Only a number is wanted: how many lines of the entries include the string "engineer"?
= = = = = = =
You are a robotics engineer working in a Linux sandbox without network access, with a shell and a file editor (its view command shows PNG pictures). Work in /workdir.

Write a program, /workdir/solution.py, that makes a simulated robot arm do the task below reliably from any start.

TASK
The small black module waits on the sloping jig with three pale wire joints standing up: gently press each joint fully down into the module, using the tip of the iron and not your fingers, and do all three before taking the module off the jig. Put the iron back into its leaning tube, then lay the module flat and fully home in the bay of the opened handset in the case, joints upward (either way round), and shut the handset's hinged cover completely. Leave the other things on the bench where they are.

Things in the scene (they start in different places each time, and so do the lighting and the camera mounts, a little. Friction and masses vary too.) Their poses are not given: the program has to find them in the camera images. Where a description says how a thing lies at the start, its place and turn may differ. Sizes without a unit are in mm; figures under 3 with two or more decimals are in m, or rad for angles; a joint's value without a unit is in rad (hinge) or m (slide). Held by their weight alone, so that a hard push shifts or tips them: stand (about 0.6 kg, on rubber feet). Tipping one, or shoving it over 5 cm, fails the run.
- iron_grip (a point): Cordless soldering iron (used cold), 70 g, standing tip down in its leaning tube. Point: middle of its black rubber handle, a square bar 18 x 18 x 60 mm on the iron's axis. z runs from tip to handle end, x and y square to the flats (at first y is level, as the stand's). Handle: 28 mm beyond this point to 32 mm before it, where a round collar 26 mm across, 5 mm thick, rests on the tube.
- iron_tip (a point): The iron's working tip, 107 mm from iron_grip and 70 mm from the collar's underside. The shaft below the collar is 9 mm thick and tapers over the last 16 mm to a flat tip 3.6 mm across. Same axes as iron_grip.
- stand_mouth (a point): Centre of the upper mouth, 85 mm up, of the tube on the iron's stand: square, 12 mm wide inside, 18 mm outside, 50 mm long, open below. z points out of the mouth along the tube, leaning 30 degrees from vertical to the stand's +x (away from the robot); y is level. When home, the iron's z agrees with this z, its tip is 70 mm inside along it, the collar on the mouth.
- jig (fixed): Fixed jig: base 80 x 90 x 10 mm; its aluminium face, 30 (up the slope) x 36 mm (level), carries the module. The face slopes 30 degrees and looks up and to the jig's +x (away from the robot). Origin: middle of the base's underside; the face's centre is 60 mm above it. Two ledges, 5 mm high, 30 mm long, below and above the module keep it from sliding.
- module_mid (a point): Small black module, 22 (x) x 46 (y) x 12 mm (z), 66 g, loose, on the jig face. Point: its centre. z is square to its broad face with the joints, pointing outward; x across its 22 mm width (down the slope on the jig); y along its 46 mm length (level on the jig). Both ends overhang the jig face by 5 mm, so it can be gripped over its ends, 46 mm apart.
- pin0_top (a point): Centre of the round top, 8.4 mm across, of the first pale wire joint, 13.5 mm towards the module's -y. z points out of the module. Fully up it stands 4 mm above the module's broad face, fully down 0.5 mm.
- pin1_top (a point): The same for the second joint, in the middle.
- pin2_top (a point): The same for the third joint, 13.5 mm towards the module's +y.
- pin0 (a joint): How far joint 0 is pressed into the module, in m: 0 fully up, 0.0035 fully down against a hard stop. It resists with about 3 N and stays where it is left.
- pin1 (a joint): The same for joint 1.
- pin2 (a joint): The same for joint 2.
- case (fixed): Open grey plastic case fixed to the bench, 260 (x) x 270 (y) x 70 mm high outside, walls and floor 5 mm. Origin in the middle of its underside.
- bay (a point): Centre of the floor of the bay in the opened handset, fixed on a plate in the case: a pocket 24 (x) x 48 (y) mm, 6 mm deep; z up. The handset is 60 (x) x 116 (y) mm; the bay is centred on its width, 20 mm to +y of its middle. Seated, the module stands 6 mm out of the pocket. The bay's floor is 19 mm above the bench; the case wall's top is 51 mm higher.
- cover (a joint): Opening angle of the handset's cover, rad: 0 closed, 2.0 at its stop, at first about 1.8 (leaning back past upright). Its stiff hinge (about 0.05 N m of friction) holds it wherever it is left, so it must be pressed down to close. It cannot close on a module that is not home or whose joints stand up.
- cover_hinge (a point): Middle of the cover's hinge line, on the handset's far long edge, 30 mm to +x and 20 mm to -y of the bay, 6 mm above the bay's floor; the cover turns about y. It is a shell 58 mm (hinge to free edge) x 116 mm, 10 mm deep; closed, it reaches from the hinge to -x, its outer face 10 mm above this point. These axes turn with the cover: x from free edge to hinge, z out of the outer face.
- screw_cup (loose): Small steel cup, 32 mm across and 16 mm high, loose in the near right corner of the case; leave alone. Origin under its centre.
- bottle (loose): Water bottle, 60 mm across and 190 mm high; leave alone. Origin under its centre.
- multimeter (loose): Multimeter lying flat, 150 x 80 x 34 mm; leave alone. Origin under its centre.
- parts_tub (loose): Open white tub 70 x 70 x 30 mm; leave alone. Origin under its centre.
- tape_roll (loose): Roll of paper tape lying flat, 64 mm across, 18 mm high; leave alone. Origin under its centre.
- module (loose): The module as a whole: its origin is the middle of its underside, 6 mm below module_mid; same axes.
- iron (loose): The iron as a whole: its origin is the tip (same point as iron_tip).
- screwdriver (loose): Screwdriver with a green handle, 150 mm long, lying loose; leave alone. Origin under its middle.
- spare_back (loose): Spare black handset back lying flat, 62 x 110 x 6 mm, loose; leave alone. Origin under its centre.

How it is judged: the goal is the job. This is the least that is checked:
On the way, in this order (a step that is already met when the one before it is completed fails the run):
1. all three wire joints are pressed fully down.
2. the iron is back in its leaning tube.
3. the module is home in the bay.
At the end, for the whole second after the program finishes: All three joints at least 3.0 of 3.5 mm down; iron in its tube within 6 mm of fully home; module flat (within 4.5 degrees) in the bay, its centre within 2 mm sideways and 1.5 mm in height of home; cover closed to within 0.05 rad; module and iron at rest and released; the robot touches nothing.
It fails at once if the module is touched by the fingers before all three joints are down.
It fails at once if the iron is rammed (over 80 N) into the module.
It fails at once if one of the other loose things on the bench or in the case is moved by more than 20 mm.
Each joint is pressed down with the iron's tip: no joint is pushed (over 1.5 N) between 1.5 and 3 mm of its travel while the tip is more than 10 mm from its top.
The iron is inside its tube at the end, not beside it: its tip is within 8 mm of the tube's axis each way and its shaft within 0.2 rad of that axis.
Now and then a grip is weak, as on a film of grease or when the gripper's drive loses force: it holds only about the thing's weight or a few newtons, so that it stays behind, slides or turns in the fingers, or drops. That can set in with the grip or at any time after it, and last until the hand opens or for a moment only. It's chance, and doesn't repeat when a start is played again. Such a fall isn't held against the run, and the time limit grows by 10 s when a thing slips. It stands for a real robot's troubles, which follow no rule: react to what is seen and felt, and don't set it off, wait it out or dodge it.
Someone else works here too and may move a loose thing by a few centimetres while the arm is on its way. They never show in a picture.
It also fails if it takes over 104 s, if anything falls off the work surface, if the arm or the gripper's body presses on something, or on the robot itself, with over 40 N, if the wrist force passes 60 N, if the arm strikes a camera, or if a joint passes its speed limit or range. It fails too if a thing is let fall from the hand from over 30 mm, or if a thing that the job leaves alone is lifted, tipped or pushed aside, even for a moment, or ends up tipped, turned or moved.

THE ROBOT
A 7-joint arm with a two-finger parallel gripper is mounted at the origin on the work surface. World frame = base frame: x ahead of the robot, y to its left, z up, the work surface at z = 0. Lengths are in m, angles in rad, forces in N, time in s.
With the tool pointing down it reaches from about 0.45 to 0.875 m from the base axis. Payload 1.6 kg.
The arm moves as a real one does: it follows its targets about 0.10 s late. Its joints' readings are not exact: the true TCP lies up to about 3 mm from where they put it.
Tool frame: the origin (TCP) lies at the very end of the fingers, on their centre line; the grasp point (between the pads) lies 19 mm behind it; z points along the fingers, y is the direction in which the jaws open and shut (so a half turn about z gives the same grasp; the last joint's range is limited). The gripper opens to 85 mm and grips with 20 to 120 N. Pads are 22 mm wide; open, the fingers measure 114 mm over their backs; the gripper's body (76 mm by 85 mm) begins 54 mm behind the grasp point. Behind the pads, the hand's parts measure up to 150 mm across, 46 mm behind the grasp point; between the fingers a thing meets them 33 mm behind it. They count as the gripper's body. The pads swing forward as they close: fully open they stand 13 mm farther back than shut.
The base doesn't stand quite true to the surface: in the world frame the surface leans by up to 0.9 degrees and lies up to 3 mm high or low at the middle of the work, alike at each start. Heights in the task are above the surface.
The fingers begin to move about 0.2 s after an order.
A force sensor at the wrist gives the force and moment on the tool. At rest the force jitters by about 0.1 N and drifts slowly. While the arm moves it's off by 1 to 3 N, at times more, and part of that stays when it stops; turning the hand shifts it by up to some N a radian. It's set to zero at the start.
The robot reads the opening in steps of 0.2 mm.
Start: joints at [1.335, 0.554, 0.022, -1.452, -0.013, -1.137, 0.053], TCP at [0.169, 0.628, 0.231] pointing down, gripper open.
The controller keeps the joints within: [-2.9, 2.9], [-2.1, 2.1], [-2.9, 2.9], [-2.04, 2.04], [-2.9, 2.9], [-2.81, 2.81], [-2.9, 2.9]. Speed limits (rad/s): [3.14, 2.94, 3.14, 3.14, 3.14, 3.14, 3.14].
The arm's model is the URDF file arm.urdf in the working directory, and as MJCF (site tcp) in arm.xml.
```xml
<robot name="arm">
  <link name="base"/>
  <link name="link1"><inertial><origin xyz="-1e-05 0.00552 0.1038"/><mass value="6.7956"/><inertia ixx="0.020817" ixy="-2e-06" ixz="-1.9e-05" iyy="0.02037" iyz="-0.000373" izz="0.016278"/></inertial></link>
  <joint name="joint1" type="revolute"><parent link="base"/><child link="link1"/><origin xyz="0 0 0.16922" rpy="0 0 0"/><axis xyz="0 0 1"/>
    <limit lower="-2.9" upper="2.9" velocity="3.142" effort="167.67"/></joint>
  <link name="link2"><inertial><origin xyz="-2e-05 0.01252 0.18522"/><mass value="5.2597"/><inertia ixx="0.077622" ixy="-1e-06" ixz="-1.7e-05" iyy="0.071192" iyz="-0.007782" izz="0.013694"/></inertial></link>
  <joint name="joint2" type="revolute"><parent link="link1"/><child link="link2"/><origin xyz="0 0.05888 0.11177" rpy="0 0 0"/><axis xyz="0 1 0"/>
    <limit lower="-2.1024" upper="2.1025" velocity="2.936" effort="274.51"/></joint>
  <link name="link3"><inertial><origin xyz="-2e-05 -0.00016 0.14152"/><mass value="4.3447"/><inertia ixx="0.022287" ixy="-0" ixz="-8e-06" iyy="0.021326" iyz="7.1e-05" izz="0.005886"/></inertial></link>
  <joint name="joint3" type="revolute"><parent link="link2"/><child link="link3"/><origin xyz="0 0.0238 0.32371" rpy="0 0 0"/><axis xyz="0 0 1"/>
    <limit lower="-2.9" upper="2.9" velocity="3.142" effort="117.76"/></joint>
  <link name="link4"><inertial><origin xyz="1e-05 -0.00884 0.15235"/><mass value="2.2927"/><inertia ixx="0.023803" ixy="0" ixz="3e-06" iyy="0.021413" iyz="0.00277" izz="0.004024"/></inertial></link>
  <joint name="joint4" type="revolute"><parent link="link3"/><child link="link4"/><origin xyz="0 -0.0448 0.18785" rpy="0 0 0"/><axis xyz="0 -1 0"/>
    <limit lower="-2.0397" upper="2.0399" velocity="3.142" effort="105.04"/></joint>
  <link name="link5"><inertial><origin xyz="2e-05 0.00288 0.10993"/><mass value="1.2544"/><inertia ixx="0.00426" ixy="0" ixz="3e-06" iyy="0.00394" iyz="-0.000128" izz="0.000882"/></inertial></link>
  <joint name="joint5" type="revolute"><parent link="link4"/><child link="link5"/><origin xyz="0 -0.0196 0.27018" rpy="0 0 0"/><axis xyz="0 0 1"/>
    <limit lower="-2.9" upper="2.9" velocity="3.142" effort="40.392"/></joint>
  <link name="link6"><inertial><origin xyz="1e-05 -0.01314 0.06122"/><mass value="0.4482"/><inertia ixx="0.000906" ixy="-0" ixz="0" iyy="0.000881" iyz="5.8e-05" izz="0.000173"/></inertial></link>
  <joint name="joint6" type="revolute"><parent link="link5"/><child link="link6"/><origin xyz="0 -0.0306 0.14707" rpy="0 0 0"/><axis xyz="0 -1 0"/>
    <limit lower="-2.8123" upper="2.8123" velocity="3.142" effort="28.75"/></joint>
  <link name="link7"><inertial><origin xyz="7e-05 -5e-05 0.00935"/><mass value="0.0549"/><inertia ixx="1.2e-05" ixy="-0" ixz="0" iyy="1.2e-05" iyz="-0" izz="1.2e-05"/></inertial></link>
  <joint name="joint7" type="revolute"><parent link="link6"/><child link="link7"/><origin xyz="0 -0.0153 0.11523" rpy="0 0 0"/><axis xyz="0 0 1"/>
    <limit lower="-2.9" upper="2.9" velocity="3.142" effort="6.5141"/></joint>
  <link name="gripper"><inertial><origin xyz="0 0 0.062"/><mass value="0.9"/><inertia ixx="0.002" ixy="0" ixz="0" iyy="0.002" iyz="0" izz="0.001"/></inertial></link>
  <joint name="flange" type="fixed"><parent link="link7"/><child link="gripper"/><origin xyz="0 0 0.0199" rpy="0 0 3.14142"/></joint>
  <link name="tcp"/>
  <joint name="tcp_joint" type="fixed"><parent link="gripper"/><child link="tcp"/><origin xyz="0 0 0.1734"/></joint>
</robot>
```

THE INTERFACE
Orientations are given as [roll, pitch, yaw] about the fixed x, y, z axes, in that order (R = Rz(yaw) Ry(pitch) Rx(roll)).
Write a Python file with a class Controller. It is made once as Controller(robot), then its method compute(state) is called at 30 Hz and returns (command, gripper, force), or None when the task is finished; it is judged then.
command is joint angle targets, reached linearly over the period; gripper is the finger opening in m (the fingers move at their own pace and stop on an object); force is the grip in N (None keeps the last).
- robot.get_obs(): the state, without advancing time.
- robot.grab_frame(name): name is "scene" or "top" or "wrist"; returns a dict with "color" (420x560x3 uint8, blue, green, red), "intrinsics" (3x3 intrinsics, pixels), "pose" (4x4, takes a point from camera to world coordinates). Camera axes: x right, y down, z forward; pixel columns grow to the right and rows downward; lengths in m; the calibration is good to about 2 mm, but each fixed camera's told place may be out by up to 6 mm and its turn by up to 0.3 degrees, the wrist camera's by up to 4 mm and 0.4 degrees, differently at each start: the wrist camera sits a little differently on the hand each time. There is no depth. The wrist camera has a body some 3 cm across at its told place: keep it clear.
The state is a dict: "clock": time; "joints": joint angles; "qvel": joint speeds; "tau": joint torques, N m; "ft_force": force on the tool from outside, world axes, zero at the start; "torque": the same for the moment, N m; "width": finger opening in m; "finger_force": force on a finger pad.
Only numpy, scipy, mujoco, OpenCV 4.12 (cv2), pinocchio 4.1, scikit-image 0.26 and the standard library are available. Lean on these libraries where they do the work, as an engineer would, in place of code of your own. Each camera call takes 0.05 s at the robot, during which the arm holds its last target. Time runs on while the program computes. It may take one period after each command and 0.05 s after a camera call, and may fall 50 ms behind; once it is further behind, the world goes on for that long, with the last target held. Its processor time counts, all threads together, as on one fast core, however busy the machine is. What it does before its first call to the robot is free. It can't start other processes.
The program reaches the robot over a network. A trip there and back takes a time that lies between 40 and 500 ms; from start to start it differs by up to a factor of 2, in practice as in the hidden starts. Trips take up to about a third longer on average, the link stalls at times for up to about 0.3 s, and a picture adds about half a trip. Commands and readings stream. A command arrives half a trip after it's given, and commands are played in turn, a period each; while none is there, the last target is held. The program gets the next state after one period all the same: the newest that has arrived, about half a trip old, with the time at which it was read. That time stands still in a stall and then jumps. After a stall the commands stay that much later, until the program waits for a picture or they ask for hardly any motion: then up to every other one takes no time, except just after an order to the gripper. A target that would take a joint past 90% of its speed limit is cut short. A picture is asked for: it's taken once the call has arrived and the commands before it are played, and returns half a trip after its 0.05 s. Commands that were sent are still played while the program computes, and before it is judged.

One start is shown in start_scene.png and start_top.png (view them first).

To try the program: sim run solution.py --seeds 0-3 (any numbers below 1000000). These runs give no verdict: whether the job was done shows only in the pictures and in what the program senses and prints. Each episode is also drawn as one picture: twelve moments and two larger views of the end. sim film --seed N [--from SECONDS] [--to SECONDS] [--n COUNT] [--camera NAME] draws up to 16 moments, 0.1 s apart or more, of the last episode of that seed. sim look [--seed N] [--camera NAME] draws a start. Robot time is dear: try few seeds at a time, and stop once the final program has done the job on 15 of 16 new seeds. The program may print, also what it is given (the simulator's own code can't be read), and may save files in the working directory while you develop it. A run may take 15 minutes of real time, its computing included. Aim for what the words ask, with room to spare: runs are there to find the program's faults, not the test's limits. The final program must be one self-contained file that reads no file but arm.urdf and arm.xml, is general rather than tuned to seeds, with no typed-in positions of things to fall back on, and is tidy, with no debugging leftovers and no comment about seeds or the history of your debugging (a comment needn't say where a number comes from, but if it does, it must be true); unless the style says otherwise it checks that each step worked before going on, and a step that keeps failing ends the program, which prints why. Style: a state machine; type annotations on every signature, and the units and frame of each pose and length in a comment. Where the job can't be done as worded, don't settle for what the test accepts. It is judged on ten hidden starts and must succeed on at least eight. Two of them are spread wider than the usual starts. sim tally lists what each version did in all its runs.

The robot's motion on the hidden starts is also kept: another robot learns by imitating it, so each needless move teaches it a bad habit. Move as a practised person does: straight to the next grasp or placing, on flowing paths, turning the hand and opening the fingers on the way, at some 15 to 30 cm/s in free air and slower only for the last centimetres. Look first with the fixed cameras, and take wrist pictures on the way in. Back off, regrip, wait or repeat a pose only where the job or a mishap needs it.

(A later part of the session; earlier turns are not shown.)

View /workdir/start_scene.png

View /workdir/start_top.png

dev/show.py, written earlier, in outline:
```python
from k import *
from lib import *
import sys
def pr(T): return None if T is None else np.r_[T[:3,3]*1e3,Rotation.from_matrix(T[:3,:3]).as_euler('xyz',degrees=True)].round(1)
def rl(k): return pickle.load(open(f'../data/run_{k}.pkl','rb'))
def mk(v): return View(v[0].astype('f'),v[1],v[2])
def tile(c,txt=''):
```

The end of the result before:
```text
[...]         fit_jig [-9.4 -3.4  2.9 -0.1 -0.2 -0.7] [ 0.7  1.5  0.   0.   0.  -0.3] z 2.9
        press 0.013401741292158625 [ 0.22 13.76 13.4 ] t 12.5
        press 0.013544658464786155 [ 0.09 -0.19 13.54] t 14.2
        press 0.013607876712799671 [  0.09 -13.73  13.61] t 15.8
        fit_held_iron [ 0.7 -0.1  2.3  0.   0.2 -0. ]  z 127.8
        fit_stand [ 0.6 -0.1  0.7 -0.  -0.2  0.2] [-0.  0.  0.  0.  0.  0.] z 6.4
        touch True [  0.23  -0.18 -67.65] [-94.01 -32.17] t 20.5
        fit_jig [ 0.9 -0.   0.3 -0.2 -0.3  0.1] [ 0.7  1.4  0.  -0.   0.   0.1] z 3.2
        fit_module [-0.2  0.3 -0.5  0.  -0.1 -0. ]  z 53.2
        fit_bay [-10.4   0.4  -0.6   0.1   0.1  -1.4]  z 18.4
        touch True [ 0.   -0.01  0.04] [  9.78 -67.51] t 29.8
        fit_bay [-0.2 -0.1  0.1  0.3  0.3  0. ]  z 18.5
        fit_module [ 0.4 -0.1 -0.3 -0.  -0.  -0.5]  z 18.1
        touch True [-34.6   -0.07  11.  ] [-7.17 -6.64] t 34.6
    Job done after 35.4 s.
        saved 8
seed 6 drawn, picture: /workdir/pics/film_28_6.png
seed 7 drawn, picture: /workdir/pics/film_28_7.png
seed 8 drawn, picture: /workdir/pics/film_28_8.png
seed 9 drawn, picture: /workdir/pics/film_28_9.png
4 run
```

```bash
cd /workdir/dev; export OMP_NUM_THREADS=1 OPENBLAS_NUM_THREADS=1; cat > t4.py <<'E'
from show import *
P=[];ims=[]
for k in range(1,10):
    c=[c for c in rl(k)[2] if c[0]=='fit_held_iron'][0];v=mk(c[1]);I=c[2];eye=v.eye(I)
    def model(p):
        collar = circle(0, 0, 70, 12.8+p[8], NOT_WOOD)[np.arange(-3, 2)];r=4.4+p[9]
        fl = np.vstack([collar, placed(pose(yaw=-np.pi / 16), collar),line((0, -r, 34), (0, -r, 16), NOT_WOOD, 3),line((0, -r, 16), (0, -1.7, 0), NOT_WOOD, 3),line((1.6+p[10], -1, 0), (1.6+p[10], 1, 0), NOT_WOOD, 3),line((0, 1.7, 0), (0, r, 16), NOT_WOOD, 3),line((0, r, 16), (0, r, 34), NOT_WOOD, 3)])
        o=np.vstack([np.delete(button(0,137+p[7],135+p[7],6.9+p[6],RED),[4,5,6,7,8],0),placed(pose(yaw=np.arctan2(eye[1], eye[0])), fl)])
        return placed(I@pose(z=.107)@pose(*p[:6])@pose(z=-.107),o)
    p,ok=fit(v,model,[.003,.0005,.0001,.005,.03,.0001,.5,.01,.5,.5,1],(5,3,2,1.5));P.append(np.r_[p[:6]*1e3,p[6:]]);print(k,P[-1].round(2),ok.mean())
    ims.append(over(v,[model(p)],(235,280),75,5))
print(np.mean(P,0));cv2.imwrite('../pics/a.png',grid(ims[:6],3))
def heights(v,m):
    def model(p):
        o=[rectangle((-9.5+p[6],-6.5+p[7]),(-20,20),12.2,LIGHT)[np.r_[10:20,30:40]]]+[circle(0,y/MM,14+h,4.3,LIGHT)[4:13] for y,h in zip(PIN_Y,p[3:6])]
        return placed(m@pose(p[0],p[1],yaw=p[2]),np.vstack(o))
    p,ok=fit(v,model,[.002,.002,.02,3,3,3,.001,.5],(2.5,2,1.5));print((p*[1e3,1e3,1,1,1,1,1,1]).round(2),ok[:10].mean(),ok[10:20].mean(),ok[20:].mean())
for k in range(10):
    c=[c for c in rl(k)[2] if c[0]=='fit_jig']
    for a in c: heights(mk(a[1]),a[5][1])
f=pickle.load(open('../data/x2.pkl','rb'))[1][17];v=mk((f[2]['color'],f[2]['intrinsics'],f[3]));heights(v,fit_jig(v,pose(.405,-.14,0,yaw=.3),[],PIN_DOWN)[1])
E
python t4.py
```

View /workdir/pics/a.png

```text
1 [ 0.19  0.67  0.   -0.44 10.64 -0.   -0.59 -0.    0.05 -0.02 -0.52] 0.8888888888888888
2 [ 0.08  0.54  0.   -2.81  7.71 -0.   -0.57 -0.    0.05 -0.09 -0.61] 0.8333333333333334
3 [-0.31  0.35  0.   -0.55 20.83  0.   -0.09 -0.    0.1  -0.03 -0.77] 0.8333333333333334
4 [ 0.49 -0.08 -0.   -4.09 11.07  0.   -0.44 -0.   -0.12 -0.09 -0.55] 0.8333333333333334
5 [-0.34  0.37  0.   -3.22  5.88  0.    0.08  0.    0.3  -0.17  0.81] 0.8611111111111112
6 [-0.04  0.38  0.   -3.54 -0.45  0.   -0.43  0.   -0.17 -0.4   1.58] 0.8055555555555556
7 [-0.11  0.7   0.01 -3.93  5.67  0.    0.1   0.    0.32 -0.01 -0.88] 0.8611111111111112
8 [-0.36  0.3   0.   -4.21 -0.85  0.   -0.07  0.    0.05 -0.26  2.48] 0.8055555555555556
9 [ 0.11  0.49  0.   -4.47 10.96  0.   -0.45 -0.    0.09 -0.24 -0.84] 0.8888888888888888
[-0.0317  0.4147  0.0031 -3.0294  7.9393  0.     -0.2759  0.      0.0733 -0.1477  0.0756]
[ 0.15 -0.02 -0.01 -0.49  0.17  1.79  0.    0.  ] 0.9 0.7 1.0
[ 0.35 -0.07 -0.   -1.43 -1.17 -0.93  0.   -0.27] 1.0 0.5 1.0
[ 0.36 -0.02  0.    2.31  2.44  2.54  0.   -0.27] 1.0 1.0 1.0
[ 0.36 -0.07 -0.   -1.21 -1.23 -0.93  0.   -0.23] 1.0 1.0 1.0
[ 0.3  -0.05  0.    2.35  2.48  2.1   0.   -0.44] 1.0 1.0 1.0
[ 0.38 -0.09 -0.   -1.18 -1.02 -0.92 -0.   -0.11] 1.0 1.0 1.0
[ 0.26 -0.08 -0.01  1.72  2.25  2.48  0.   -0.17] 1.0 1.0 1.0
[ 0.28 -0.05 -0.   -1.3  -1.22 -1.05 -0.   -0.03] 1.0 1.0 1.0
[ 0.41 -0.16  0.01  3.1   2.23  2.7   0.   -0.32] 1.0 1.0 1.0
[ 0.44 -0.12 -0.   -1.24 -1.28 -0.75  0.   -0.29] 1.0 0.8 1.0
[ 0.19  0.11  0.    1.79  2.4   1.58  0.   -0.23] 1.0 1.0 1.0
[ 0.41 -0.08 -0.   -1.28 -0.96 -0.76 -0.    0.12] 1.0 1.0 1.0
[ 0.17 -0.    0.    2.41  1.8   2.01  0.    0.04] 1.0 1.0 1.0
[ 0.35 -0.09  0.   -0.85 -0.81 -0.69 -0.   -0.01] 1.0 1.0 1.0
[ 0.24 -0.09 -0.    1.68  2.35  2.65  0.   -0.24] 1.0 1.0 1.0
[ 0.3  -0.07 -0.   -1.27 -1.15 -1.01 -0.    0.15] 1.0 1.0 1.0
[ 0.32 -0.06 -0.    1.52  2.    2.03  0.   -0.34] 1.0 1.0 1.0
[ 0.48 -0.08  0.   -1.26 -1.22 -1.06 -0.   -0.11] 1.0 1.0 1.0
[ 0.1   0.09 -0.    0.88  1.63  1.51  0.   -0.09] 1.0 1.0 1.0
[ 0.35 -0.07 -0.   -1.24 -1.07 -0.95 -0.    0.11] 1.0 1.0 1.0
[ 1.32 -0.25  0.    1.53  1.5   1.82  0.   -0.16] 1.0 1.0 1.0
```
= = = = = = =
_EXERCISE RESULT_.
2